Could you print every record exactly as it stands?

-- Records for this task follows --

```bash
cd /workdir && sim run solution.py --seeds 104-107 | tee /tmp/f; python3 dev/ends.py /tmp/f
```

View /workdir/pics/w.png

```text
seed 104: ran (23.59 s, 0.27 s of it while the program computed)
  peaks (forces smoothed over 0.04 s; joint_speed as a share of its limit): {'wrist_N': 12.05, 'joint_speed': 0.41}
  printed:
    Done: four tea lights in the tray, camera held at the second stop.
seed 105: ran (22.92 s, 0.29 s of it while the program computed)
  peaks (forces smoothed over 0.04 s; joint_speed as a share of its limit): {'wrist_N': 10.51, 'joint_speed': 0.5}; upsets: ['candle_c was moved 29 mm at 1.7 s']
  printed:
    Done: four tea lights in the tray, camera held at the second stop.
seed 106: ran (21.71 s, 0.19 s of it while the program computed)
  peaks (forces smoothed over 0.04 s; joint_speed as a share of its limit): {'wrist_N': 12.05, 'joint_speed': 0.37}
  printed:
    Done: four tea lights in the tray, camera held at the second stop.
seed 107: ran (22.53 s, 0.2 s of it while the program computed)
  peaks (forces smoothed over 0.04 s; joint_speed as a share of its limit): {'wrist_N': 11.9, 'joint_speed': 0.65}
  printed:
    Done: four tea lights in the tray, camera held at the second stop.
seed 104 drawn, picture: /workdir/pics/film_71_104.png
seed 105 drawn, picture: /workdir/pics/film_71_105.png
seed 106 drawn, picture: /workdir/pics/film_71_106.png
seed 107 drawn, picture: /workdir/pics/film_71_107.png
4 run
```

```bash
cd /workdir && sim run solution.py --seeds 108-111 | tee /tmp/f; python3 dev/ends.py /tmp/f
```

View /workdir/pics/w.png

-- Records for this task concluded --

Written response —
```bash
cd /workdir && sim run solution.py --seeds 104-107 | tee /tmp/f; python3 dev/ends.py /tmp/f
```

View /workdir/pics/w.png

```text
seed 104: ran (23.59 s, 0.27 s of it while the program computed)
  peaks (forces smoothed over 0.04 s; joint_speed as a share of its limit): {'wrist_N': 12.05, 'joint_speed': 0.41}
  printed:
    Done: four tea lights in the tray, camera held at the second stop.
seed 105: ran (22.92 s, 0.29 s of it while the program computed)
  peaks (forces smoothed over 0.04 s; joint_speed as a share of its limit): {'wrist_N': 10.51, 'joint_speed': 0.5}; upsets: ['candle_c was moved 29 mm at 1.7 s']
  printed:
    Done: four tea lights in the tray, camera held at the second stop.
seed 106: ran (21.71 s, 0.19 s of it while the program computed)
  peaks (forces smoothed over 0.04 s; joint_speed as a share of its limit): {'wrist_N': 12.05, 'joint_speed': 0.37}
  printed:
    Done: four tea lights in the tray, camera held at the second stop.
seed 107: ran (22.53 s, 0.2 s of it while the program computed)
  peaks (forces smoothed over 0.04 s; joint_speed as a share of its limit): {'wrist_N': 11.9, 'joint_speed': 0.65}
  printed:
    Done: four tea lights in the tray, camera held at the second stop.
seed 104 drawn, picture: /workdir/pics/film_71_104.png
seed 105 drawn, picture: /workdir/pics/film_71_105.png
seed 106 drawn, picture: /workdir/pics/film_71_106.png
seed 107 drawn, picture: /workdir/pics/film_71_107.png
4 run
```

```bash
cd /workdir && sim run solution.py --seeds 108-111 | tee /tmp/f; python3 dev/ends.py /tmp/f
```

View /workdir/pics/w.png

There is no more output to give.